In the second treatise, entirely devoted to the experiment, Garzoni lists a number of magnetic phenomena. The first experimental result listed is the one showing the proper alignment of the lodestone to the poles. Some observations about the interaction between lodestones follow, and Garzoni then considers the interaction between the lodestone and iron. A long series of experiments devoted to the transmission of the magnetic virtue is discussed. The observations are very carefully managed. Garzoni then considers the diffusion of the magnetic virtue inside the stone, outside it, and inside iron. These results are obtained by magnetizing bodies of different shapes and sizes. In particular, Garzoni considers the behavior of magnetized iron dust. The behavior of iron placed in the sphere of action of one or more lodestones is subsequently investigated. In this case, the experiments are also managed with bodies of different shape and size.

In subsequent experiments, Garzoni studies the external diffusion of magnetic virtue by displacing a magnetic needle within the sphere of action. At every point, the direction of the needle gives the direction of the magnetic virtue: In fact, the virtue of the needle is far lower than the virtue of the lodestone, so that the action of the needle on the stone is negligible. The configuration that Garzoni obtains coincides with the one theorized in the first treatise, where the accompanying diagrams look remarkably modern in their outline of the lines of propagation of verticity. Garzoni then studies the behavior of two magnetized needles. Given that, in this case, the action is not negligible, the effects are very different from those recorded before, unless one of the needles is considerably smaller (or weaker) than the other. In this case, one observes the same results as when using a needle and a lodestone. Then Garzoni investigates the action of non-magnetized iron, the properties of the quality of one face, and the alteration of the quality of one and two faces. Finally, he quickly mentions spontaneous magnetization. The first section of the second treatise ends with two marginal observations about the loss of verticity.

BIBLIOGRAPHY

WORKS BY GARZONI

Trattati della calamita, a cura di M. Ugaglia. Milano: Franco Angeli, 2005. Edition and analysis of the only extant manuscript (Milan, Biblioteca Ambrosiana, S 82 SUP) of Garzoni’s treatise.

OTHER SOURCES

Baldini, Ugo. Legem impone subactis: Studi su filosofia e scienza dei gesuiti in Italia 1540–1632. Roma: Bulzoni, 1992. The book contains the first mention of the surviving copy of Garzoni’s treatise, together with a discussion of Garzoni’s role within the Society of Jesus.

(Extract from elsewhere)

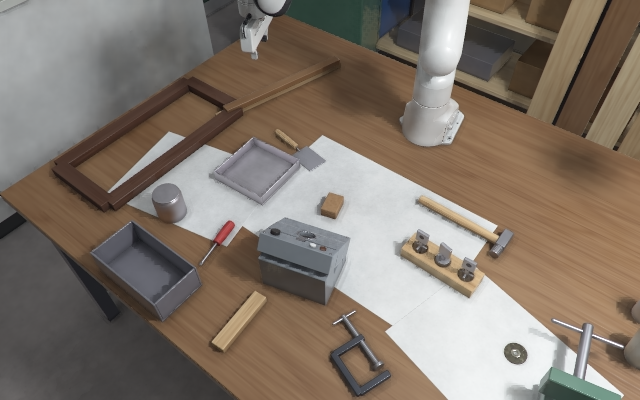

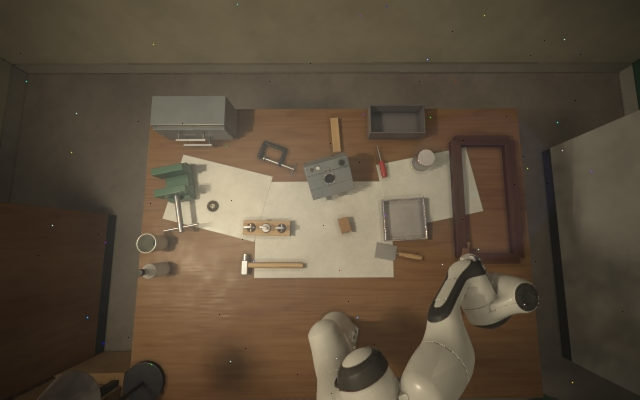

Bertelli, Timoteo. “Sopra Pietro Peregrino di Maricourt e la sua epistola de magnete. Memoria Prima.” Bullettino di Bibliografia e di Storia delle scienze matematiche e fisiche I (1868): 1–32.

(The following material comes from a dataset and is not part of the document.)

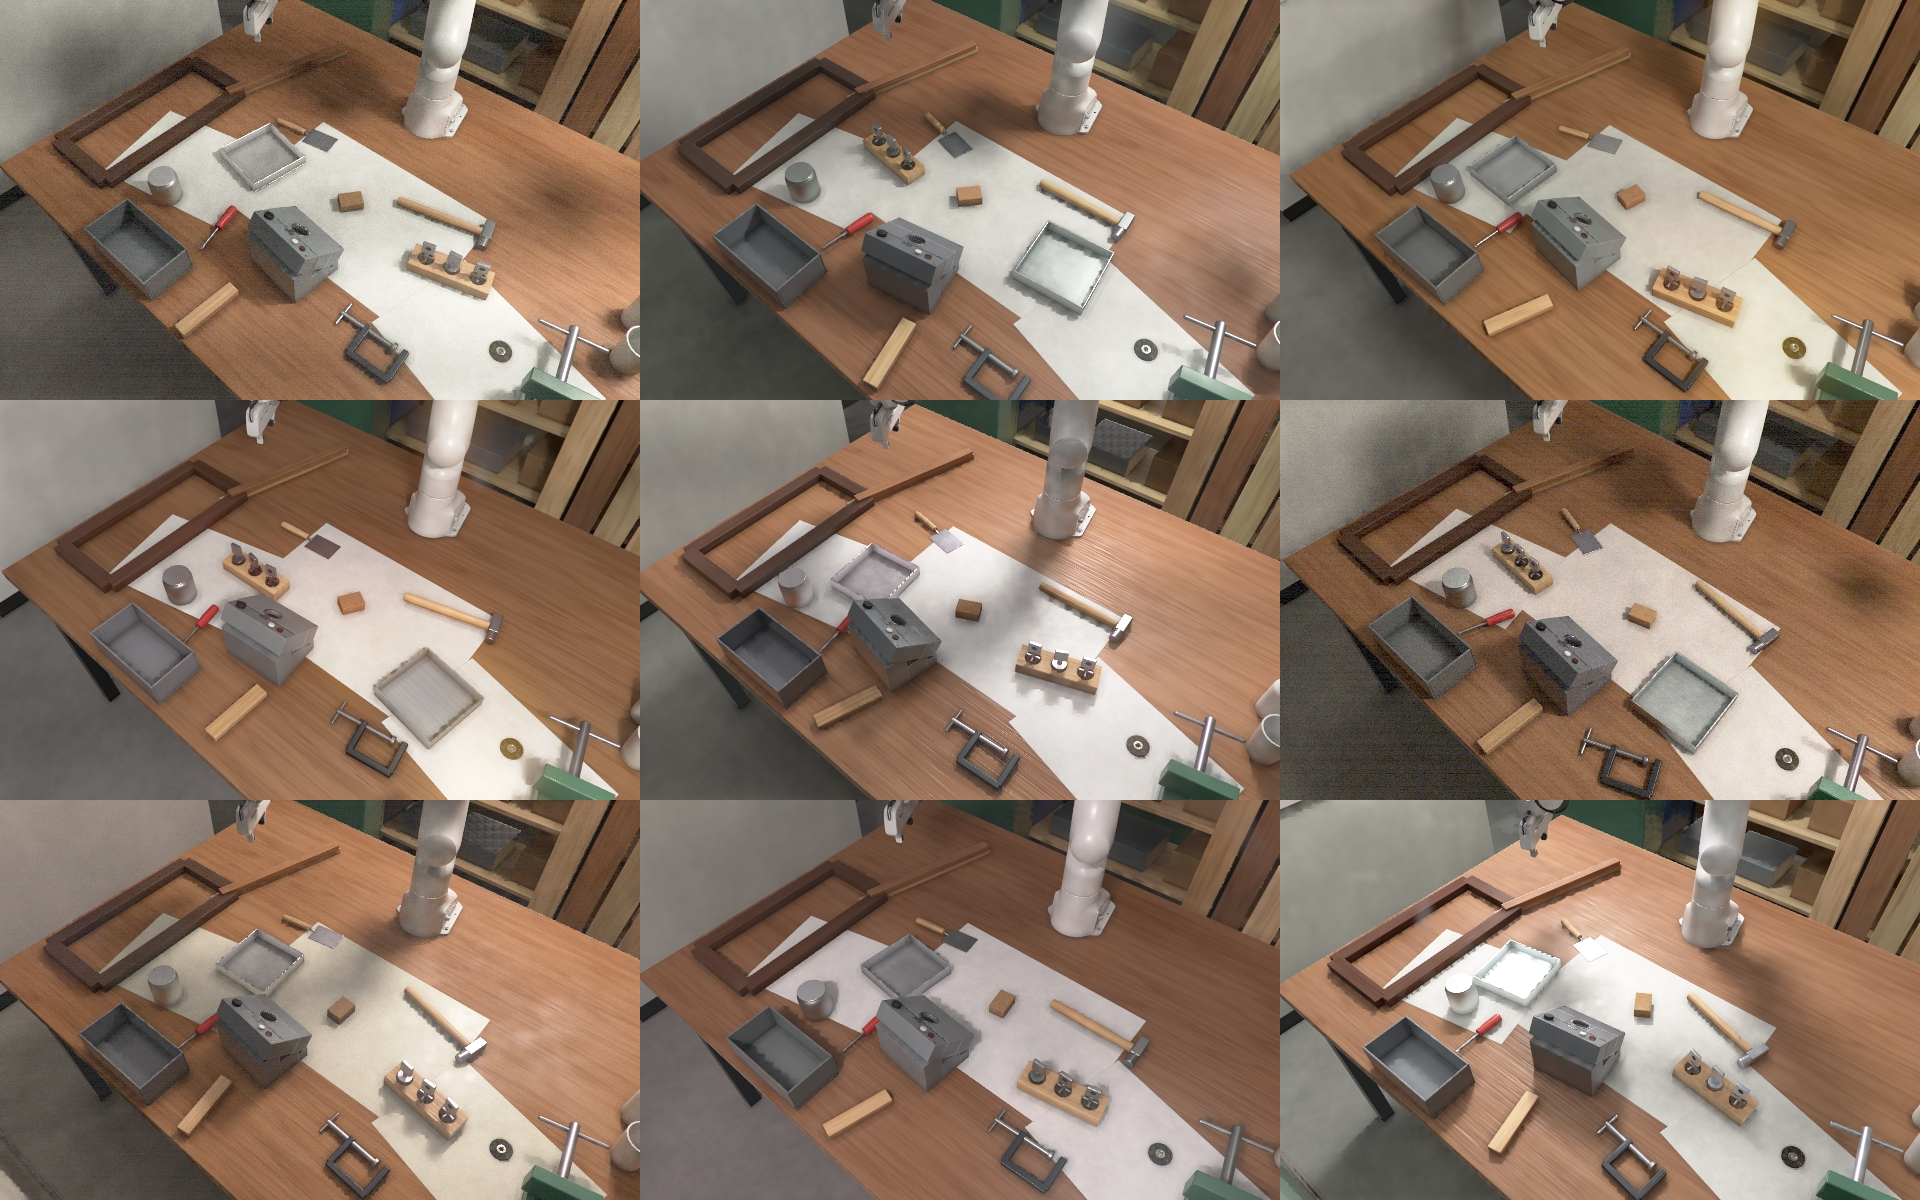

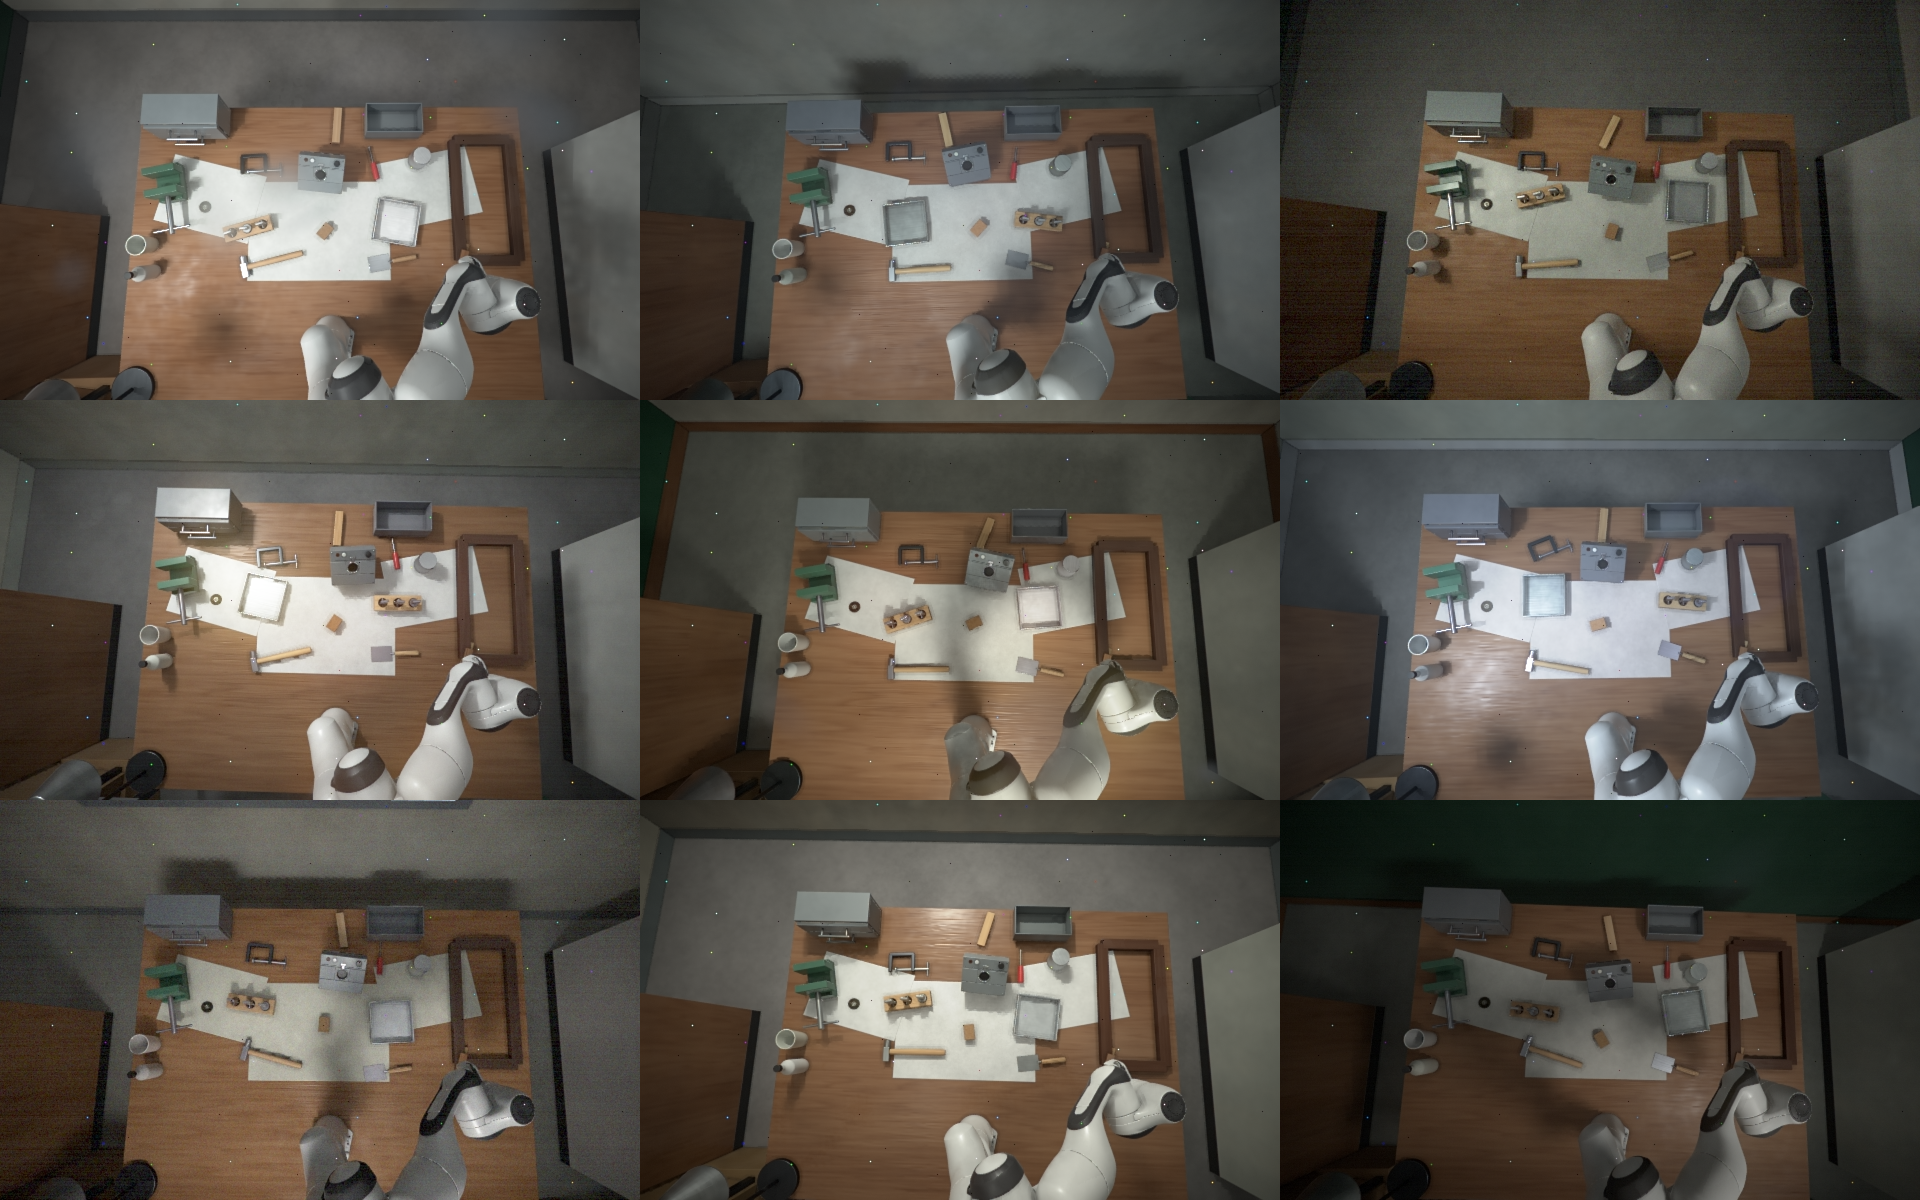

———. “Sulla Epistola di Pietro Peregrino di Maricourt e sopra alcuni trovati e teorie magnetiche del secolo XIII. Memoria Seconda.” Bullettino di Bibliografia e di Storia delle scienze matematiche e fisiche I (1868): 65–139 and 319–420. Rome: Bibliotheca Scriptorum Societatis Jesu, 1676. The two contributions contain an attempt to reconstruct the contents of the not yet uncovered treatise and to assess its role in the history of magnetism.

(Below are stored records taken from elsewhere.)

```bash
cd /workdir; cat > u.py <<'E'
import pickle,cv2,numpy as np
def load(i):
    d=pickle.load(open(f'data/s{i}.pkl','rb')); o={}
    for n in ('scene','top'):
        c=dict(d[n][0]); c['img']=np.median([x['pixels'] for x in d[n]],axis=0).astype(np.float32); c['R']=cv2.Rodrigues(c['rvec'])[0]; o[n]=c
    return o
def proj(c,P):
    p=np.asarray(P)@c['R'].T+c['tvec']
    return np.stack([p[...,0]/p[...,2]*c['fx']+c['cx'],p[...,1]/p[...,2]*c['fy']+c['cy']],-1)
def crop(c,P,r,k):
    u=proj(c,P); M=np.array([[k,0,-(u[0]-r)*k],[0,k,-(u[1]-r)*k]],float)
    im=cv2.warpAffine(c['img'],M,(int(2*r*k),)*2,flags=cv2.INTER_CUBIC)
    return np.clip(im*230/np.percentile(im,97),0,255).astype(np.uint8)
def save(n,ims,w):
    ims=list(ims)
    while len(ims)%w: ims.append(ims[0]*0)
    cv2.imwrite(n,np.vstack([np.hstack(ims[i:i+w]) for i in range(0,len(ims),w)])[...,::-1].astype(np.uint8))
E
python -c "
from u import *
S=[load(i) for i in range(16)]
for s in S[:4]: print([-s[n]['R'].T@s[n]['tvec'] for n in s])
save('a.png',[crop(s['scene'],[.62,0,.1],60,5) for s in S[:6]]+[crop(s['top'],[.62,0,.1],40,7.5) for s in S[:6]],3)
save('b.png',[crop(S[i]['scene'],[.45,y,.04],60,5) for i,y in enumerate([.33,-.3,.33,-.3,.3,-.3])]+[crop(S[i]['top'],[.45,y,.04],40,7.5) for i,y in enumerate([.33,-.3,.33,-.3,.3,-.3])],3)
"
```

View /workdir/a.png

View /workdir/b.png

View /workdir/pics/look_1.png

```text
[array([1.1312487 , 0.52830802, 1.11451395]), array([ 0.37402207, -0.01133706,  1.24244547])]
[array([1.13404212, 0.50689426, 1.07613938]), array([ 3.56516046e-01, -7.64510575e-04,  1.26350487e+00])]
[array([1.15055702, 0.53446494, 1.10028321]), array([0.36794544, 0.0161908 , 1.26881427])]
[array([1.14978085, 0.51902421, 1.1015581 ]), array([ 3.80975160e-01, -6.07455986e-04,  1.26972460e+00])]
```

Cabeo, Niccolò. Philosophia Magnetica in qua magnetis natura penitus explicatur. Ferrariae, 1629.

Petrus Peregrinus de Maricourt. Opera, edited by Loris Sturlese and Ron B. Thomson. Pisa: Scuola Normale Superiore, 1995. It contains the Epistula de magnete (1269), the only organic treatment of magnetism circulating before Garzoni’s time (and well known to Garzoni).

Ugaglia, Monica. “The Science of Magnetism before Gilbert: Leonardo Garzoni’s Treatise on the Loadstone.” Annals of Science 63 (2006): 59–84.

Zucchi, Niccolò. Philosophia magnetica per principia propria proposita et ad prima in suo genere promota. Rome: Biblioteca Nazionale Vittorio Emanuele II, Fondo Gesuitico 1323.